Reacher was supposed to supply his own pocket junk, so next up was ID. It had his real name and his photograph on it, but a master sergeant’s rank, and an infantry unit sufficiently generic to be plausible for a guy deployed with Special Forces, shooting individuals one at a time from a mile away.

‘How do I communicate with the colonel?’ Reacher asked.

‘Try the telephone,’ the supply guy said.

‘Sometimes hard to find a phone in a hurry.’

‘There’s no danger,’ the supply guy said. ‘It’s all just talking.’

The woman with the fanny pack and the headband crossed the Potomac on the Francis Scott Key Bridge, high above the water, running hard, die straight, through the hot swampy air, a glorious unbroken sprint, heading for Georgetown but not planning to get there. She was going to turn right on M Street, which became Pennsylvania Avenue, all the way to Washington Circle, and then New Hampshire Avenue to Dupont Circle, and then Mass Ave the rest of the way to the Capitol itself.

A crazy route, geographically, but any other option was either less or more than five miles, and five miles was what she ran. To the inch. Anyone else would have used her car’s odometer, on a quiet Sunday morning, but she had bought a surveyor’s wheel, a big yellow thing on a stick, and she had walked with it four separate times before she came up with eight thousand eight hundred yards exactly, and not a single step less or more. Precision was important.

She ran on. By that point she could feel a wide sweat stripe all the way down her back, and her throat was starting to burn. Pollution, hanging over the sluggish river, a visible cloud.

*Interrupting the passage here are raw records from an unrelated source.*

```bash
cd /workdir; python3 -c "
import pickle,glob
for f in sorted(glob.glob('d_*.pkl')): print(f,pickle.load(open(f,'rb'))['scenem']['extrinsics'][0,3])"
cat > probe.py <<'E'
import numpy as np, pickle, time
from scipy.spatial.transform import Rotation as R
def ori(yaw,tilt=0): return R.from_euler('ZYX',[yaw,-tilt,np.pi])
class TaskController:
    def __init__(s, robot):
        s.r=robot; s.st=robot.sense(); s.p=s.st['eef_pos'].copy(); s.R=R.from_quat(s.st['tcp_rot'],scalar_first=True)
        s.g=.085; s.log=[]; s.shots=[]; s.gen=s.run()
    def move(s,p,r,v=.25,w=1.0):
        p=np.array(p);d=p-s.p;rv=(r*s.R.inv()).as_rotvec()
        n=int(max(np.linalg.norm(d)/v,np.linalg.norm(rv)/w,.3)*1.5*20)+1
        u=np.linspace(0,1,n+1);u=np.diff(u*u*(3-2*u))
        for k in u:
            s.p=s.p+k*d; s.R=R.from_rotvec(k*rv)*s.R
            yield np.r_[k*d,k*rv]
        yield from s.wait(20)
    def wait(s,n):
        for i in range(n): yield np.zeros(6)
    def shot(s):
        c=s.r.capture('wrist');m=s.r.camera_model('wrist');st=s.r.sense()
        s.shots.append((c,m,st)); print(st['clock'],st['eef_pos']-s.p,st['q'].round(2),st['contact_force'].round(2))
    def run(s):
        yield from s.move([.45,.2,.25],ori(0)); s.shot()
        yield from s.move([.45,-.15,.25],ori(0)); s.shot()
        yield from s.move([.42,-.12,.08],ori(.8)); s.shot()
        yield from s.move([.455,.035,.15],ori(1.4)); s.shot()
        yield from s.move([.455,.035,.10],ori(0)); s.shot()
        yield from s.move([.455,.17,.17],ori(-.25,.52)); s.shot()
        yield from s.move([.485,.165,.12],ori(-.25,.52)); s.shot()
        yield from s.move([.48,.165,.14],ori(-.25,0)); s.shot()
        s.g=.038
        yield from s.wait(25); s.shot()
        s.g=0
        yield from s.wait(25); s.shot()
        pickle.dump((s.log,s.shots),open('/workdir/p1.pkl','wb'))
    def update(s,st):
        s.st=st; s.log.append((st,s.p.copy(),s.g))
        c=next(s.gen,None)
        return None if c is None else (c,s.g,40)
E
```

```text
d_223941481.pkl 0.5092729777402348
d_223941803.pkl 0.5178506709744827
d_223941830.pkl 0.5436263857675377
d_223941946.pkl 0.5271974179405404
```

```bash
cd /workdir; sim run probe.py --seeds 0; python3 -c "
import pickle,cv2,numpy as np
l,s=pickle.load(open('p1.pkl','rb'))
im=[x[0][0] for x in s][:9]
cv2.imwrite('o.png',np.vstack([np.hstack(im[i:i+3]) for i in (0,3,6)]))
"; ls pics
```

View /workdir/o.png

But she dug in and pushed on, long, long strides, fast cadence, arms pumping. Her headband was soaked. But she was ahead of schedule. Just. Many variables ahead, but she had a chance of making it. Five miles in thirty minutes. Eight thousand eight hundred yards in one thousand eight hundred seconds. Fourteen and two-thirds feet a second. Not an international distance, so there was no world record. No national record, no Olympic record. But the greats might have done it in twenty-four minutes. So thirty was acceptable. For her, with traffic, and lights, and office workers in the way.